Nativity depicts the birth of Christ. Kershisnik painted Nativity in 2006 while he was a visiting professor at BYU. Kershisnik started the 17 ft painting to create "something ambitious", after encouraging his students to do the same. The painting shows Mary nursing the baby Jesus, two midwives, Joseph, and a dog with her pups underneath a concourse of angels. Kershisnik said that his experiences of the births of his own children felt "densely witnessed" and inspired the painting. He also explained the iconography of the dog as a representation of fidelity and faithfulness, a common symbol in religious art. Bren Jackson, an art critic, wrote that the midwives exemplify the "fellowship of sisterhood" and Kershisnik adds that he would imagine that there would have been women there to help Mary. In the painting, Joseph is nearby, but separate from Mary and her child, and has an overwhelmed expression. The angels have distinct faces, which according to Jackson, invites viewers to consider what their role in observing the birth could have been. In an essay on Nativity, Jackson wrote that the way Mary puts her hand on Joseph's hand to comfort him even after she has just given birth reminds viewers of their humanity.

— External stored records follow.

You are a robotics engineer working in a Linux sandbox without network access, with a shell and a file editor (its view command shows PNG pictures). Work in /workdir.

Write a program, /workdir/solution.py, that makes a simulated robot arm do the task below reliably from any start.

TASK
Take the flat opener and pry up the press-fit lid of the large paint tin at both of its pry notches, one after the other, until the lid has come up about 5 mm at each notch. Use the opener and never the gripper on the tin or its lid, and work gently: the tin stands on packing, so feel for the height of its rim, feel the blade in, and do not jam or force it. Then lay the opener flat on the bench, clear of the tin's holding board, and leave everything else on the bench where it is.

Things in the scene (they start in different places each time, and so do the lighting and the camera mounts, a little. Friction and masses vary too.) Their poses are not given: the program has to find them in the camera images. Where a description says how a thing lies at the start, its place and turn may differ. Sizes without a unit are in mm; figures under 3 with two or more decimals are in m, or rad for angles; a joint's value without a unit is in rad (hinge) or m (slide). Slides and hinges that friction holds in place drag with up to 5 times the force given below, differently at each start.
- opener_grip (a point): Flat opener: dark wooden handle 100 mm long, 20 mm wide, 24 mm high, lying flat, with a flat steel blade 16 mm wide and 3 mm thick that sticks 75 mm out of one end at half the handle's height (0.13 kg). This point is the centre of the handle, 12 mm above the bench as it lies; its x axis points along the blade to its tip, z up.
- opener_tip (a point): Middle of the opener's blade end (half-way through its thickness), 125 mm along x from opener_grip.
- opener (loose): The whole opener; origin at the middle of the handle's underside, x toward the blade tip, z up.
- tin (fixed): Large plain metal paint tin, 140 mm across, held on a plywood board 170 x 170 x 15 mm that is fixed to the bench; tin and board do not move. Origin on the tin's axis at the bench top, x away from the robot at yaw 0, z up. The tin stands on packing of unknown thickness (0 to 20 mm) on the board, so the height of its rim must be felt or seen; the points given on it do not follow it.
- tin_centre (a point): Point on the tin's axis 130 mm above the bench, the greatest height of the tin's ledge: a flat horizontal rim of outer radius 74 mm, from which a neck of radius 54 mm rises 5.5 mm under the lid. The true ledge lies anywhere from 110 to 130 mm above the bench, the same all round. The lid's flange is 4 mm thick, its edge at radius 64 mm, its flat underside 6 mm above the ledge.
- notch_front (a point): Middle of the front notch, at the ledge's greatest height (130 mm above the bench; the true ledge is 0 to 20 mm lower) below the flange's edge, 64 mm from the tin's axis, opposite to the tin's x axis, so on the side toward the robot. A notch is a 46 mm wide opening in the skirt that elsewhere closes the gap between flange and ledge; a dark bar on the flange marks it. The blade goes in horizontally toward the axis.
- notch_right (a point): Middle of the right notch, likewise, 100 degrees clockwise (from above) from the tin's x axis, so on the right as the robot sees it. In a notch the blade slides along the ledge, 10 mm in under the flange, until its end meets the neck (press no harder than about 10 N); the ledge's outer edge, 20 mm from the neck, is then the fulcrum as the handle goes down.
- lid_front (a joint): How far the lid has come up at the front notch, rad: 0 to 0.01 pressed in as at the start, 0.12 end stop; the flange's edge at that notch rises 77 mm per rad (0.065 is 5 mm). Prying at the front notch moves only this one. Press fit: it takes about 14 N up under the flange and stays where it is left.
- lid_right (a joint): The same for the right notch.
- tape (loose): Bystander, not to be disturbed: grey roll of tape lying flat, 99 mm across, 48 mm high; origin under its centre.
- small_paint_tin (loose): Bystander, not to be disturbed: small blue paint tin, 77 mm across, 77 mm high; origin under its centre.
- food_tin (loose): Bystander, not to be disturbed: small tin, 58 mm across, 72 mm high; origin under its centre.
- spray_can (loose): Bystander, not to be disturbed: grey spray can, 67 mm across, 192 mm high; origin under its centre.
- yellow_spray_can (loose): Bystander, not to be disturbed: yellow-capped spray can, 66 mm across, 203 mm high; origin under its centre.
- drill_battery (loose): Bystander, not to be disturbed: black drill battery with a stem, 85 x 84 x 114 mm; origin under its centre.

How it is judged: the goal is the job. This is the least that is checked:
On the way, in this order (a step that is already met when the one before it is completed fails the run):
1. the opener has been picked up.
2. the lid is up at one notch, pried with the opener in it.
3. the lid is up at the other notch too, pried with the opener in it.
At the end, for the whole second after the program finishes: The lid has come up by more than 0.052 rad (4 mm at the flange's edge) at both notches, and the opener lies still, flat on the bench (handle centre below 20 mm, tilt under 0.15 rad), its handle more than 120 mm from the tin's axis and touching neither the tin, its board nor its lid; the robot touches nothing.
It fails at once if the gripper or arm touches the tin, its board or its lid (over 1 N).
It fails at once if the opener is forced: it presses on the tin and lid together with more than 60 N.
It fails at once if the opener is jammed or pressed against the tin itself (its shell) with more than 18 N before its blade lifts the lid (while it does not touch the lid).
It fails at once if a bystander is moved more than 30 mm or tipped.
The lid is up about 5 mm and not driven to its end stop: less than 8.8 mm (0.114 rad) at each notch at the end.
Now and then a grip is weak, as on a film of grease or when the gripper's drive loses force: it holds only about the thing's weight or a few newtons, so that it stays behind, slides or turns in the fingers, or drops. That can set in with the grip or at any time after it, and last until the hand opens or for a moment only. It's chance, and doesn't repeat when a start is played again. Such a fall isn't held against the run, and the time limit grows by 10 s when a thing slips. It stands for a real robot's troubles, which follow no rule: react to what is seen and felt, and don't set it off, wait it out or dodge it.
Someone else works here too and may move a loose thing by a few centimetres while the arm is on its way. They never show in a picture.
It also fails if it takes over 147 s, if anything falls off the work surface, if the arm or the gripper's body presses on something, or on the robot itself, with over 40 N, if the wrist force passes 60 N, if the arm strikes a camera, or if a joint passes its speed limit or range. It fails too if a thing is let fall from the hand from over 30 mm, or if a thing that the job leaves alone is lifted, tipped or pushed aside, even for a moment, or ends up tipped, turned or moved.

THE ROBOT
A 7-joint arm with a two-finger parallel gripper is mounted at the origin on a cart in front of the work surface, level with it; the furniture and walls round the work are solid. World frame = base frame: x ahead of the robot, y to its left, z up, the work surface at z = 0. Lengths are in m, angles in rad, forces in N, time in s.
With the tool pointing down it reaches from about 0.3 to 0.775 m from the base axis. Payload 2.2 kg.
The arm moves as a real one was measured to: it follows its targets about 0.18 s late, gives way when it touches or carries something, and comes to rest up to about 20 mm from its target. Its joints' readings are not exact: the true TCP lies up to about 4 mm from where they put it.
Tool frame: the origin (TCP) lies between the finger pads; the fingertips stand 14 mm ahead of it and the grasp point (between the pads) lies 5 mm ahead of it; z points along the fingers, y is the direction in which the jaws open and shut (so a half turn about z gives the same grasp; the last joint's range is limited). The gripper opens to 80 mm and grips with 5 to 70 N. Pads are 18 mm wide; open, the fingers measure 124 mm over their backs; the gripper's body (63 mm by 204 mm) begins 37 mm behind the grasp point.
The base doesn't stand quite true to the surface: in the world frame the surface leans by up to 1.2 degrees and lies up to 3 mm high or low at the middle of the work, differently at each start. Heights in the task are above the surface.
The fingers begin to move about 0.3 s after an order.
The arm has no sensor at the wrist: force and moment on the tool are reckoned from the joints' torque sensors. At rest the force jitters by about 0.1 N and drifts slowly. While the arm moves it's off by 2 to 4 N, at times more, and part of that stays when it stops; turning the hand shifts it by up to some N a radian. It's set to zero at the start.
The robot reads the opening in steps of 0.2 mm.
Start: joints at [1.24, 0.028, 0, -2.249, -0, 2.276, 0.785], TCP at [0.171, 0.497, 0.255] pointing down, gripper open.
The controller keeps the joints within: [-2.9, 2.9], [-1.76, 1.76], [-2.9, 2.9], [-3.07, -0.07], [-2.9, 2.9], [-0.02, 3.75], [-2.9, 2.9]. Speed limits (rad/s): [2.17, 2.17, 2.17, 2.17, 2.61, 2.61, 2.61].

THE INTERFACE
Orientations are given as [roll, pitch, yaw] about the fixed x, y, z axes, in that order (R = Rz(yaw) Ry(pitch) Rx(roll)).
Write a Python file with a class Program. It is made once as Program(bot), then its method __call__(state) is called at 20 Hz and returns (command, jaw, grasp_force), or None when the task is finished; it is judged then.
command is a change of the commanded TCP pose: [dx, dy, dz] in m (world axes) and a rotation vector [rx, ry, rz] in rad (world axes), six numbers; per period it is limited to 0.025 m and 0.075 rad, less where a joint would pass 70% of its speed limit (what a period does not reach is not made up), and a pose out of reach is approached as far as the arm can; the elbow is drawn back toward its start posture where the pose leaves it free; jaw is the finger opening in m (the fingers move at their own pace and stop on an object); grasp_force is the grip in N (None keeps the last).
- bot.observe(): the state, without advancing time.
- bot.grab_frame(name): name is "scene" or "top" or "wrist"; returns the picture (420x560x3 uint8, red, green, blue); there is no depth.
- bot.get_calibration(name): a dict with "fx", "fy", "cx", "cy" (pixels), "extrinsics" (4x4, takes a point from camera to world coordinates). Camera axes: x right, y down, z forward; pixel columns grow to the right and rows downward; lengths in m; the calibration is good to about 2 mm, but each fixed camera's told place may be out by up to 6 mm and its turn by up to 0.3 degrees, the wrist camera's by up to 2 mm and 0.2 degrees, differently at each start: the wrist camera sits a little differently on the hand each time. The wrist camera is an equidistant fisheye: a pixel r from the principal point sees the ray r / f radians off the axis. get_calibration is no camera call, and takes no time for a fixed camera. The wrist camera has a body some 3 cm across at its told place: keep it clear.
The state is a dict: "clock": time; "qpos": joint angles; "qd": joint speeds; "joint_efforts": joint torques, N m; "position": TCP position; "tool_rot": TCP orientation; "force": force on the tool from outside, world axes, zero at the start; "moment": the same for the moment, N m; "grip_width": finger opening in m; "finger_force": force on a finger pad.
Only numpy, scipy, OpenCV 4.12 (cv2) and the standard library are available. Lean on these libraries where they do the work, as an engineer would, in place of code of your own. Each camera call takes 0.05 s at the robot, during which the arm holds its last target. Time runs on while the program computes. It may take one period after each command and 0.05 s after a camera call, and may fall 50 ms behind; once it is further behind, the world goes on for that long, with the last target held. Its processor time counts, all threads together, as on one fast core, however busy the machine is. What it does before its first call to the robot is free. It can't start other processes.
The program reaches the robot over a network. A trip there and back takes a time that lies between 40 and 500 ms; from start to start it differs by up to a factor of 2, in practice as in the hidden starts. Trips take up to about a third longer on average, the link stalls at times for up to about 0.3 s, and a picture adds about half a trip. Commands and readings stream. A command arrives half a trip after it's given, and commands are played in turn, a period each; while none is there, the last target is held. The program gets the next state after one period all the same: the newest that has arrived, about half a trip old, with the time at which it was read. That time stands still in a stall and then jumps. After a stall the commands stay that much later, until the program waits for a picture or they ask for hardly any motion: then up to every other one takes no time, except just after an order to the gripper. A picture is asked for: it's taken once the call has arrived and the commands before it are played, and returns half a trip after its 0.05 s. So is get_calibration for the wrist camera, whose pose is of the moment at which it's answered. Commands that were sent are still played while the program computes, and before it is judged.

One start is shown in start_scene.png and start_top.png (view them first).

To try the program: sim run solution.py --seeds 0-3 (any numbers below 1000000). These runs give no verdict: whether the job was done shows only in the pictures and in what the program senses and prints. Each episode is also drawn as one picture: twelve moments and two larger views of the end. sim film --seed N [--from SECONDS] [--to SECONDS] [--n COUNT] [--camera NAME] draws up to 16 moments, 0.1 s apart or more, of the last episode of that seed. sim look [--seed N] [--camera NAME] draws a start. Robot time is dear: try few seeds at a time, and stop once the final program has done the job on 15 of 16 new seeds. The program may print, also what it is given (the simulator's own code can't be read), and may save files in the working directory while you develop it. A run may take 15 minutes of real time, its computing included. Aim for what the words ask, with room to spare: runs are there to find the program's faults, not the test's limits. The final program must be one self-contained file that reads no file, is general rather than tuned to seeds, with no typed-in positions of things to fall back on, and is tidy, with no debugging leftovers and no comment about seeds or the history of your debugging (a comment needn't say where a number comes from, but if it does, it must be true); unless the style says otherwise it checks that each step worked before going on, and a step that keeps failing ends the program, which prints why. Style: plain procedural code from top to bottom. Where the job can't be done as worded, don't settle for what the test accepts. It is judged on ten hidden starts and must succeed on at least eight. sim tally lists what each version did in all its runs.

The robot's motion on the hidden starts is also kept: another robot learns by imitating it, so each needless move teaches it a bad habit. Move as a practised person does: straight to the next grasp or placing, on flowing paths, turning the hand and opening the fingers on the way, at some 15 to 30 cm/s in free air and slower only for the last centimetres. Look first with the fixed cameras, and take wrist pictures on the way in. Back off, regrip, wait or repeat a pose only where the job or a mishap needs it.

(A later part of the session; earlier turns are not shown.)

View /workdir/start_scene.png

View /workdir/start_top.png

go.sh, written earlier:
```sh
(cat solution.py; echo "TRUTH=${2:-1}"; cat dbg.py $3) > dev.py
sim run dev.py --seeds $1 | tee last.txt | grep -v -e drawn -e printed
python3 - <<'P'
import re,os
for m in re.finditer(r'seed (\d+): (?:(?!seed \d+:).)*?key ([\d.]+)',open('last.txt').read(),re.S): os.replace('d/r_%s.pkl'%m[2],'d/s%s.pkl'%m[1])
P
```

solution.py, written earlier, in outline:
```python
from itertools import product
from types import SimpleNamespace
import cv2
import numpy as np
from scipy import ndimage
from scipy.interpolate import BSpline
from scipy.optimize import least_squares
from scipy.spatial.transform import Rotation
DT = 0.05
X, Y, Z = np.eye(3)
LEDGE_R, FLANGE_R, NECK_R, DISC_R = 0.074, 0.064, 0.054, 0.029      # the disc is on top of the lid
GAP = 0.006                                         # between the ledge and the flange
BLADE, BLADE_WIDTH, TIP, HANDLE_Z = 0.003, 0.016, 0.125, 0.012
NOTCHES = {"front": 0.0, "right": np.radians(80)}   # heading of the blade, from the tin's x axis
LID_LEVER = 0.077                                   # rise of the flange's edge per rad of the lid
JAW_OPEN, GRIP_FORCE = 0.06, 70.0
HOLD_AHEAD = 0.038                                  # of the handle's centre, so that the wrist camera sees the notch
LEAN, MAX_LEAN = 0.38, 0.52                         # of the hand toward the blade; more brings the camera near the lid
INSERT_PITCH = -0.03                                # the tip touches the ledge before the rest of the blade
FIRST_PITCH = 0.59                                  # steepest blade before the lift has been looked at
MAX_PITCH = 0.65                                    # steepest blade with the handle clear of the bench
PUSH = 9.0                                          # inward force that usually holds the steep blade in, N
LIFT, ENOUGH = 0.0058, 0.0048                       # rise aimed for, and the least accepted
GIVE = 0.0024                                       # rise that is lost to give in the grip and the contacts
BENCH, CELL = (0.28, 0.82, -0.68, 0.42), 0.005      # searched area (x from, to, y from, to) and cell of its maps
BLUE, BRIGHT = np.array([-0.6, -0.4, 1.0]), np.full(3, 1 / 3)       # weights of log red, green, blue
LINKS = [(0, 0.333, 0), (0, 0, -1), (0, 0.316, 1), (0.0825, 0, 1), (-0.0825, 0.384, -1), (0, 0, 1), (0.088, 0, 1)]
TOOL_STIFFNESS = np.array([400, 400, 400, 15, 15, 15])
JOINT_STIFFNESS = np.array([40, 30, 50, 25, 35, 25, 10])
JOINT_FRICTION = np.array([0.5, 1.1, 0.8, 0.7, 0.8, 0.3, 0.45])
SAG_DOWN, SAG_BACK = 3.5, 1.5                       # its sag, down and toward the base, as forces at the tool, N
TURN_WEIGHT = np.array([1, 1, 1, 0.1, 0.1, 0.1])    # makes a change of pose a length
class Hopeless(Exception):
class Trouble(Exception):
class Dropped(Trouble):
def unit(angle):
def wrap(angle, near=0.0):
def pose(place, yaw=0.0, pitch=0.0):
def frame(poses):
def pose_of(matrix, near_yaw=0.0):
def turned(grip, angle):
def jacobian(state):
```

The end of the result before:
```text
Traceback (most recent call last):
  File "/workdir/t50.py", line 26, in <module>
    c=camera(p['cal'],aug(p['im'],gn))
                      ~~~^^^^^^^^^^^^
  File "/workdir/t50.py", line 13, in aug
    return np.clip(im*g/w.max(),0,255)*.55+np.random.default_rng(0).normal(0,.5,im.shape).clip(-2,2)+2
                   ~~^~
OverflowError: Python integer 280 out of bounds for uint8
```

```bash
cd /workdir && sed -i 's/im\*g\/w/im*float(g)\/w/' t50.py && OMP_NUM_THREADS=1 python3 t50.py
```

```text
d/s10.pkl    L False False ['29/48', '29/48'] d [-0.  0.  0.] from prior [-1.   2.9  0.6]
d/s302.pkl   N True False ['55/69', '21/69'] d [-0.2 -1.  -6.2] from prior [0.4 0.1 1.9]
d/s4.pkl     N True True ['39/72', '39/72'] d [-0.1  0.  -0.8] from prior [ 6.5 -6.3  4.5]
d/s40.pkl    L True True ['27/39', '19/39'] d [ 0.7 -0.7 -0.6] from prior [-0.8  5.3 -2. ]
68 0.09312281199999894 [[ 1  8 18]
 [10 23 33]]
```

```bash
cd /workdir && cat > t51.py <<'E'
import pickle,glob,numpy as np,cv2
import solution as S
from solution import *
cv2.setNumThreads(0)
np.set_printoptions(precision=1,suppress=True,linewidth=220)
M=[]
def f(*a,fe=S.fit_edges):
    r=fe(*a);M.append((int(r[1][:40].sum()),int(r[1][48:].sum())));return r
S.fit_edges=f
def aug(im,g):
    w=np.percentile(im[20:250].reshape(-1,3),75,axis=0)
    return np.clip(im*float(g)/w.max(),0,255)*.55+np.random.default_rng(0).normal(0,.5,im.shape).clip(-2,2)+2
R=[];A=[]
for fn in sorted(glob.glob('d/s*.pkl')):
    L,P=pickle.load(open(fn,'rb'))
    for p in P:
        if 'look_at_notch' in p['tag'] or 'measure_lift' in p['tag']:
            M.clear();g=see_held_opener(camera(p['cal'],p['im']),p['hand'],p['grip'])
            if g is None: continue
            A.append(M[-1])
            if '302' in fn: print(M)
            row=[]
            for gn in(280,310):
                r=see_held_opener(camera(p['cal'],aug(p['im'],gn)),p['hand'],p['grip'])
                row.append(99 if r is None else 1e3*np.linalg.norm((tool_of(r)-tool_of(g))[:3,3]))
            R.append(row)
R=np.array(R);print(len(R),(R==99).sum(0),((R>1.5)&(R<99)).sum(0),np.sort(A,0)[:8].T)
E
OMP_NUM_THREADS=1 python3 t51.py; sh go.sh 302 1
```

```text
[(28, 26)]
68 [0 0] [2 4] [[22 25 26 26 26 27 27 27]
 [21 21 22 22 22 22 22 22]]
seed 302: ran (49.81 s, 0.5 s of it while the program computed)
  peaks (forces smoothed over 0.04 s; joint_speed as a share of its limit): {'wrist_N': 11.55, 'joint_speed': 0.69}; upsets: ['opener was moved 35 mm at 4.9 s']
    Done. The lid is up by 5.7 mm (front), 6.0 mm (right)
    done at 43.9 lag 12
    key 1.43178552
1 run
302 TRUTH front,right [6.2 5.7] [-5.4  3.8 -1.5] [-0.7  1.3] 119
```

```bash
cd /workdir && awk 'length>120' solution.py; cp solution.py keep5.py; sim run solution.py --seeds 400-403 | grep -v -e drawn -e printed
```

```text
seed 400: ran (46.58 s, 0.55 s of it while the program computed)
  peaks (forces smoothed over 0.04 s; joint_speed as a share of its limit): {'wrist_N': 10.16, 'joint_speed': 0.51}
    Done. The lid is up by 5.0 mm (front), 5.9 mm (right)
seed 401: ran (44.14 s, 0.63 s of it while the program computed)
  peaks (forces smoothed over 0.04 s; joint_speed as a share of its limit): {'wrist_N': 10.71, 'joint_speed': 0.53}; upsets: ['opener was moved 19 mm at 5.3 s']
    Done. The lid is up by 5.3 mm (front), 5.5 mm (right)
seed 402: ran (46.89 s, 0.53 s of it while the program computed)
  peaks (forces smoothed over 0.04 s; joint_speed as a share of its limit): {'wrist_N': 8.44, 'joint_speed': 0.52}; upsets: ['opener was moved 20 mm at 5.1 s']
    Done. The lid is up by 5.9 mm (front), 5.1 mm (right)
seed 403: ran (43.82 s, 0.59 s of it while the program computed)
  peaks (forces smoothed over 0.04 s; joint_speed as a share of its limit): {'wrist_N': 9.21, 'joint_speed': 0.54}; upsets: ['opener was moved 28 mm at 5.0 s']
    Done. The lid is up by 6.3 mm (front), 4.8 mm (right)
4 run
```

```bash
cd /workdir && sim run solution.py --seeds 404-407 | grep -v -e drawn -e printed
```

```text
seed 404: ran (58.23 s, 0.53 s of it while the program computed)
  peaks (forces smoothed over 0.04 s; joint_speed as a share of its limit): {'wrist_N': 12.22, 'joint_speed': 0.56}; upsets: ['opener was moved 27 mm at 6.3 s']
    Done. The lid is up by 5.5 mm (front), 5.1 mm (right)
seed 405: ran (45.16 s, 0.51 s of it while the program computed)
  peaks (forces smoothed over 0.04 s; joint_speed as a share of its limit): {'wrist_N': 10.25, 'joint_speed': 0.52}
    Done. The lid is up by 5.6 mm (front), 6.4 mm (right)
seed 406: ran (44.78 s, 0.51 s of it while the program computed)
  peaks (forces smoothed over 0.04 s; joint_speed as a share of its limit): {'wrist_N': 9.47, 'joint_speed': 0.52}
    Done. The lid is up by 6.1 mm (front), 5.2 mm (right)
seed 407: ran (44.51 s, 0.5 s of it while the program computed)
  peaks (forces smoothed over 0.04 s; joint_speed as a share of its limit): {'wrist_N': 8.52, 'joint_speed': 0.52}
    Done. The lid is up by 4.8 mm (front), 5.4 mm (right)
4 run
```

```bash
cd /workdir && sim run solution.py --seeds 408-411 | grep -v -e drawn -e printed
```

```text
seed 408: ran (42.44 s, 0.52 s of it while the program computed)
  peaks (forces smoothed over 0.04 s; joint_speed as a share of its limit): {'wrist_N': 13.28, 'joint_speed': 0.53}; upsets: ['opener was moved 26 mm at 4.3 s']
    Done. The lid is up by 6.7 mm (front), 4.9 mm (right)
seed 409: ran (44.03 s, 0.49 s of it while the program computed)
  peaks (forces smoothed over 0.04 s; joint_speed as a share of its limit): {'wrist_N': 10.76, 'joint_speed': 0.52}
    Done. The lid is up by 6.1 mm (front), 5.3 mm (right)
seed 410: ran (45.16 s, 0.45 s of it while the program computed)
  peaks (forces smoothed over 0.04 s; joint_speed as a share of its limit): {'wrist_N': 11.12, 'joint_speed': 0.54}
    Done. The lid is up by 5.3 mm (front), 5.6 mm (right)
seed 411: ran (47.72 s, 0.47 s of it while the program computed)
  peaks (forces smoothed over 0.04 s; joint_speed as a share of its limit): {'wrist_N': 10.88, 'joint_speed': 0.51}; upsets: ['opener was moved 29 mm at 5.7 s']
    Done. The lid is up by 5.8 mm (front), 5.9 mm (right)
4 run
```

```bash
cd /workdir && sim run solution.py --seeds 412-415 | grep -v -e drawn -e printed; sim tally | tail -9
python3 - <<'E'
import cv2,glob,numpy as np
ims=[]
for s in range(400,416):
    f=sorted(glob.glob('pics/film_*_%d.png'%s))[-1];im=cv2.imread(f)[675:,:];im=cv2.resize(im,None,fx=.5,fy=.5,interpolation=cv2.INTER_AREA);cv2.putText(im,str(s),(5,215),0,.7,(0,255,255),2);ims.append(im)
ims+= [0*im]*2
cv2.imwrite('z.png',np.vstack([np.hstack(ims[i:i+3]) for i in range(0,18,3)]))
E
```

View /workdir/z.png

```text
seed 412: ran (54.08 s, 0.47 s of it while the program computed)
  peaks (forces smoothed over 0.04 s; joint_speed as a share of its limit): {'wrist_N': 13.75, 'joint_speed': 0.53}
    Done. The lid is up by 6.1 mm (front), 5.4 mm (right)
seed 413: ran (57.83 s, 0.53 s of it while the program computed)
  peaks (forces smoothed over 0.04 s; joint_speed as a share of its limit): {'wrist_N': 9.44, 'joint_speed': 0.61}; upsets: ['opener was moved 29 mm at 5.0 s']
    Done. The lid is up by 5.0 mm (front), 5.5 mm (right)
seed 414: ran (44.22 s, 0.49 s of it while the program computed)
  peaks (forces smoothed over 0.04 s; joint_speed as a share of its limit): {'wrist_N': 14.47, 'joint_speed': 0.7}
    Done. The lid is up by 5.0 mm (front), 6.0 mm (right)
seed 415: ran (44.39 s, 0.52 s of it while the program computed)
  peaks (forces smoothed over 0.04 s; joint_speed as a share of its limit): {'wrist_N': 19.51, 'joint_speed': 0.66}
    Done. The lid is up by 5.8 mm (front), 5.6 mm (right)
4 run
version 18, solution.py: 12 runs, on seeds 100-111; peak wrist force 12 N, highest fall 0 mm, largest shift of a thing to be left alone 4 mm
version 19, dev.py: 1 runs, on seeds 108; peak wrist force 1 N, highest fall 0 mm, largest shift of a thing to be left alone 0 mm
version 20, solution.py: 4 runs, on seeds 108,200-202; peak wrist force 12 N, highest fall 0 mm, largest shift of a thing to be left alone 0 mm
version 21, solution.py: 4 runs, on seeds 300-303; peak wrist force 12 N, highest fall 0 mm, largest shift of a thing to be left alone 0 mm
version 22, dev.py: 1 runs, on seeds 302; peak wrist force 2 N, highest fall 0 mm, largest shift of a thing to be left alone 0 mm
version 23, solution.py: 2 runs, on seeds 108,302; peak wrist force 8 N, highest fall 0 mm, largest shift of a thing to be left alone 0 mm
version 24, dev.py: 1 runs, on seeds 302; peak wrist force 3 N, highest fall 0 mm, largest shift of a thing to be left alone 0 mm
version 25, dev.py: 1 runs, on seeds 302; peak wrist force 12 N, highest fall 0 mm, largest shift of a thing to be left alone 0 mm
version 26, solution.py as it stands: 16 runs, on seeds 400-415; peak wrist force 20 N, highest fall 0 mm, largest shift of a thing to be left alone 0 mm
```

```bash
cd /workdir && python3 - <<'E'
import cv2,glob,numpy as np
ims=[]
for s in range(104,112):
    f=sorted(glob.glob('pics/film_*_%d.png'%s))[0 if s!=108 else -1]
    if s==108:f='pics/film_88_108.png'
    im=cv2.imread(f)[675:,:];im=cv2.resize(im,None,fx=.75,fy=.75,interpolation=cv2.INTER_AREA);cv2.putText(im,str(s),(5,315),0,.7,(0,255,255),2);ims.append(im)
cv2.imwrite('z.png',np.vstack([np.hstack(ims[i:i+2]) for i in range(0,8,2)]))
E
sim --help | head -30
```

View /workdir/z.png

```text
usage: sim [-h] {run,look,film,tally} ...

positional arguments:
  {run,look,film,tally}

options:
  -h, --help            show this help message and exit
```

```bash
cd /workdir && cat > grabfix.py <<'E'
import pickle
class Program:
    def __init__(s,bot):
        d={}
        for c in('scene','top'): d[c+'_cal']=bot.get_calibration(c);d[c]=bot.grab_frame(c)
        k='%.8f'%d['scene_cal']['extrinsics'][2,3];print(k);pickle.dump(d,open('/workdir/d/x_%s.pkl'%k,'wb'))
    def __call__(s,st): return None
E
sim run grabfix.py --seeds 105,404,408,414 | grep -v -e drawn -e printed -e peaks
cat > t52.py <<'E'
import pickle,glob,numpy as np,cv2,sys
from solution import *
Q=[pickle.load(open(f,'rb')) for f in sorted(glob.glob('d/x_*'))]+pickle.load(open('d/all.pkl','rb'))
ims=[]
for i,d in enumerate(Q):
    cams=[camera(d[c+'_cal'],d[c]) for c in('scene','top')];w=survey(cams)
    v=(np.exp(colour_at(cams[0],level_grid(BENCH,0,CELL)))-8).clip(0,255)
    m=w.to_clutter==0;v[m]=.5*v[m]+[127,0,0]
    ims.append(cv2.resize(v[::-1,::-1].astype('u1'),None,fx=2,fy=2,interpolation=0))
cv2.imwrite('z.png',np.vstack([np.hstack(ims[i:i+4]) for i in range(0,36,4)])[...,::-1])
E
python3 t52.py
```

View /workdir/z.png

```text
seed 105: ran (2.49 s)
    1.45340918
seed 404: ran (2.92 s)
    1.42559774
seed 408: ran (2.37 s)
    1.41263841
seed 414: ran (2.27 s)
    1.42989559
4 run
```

Part of She Will Find What Was Lost

She Will Find What Was Lost depicts many angels blessing and looking at a woman, who seems to some viewers to be unaware of their presence. It was on the cover of the February 2017 Ensign, and is on display in the LDS Conference Center as part of the LDS Church's collection. Viewers interpret the painting in different ways; some see it as depicting divine revelation and others see it as showing family history. Of the painting, Kershisnik wrote, "My intention for this piece was to speak to the most intensely private and intimate kind of supernatural interference, influence, and assistance... Many unseen forces are interested in you, love you, and work to influence matters for your profound benefit. Most of what we all do is resist it, misinterpret it, or mess it up, but my experience indicates that these unseen efforts persist impossibly. I thank God for that."

In Standing With Jesus on the Grass, a white-haired resurrected Jesus stands in profile, half-turned and looking toward the left. In the lower right-hand corner, a man and woman are visible from behind as they are oriented toward Christ, but with downturned gazes that signify their reverence for Christ. In an essay on the painting, Phillip and Delys Snyder, who own the painting and display it in their home, speculate that a face-to-face meeting is not depicted because it might be too sacred or personal to show in a painting. The use of "Standing" in the title, which is also written in the painting itself, shows a continuous action. The couple's ability to be present with Jesus shows that they are righteous, because a wicked person cannot "abide in the presence of the sacred." The word "stand" in the scriptures is often associated with becoming aware of God and Jesus's power. Even as the couple becomes aware of Jesus's power, they are standing with him in the same ordinary, grassy Earth.

==Criticism==
In June 2017, the BYU Museum of Art opened the exhibition The Interpretation Thereof: Contemporary LDS Art and Scripture. Kershisnik's work, Descent From the Cross, is included in this exhibition, which Sean Rossiter criticized for depicting Christ too lightly, and as he argues, limiting the emotional weight of Crucifixion of Jesus. In 2011, Geoff Wichert criticised some of Kershisnik symbols as being esoteric and theologically specific. Writing for the Phoenix New Times, Tricia Parker commented that the people in his paintings are emotionally ambiguous because they are literally two-dimensional, but that this ambiguity makes them relatable.

==Permanent and long-term exhibitions and collections==
Several institutions display Kershisnik's work permanently or on a long-term basis. These include the Beverly Taylor Sorenson Arts and Education Complex at the University of Utah, the BYU Museum of Art, the Springville Museum of Art, and the Covey Center for the Arts. The collections in Illinois State University and Ohio University also include some of his works.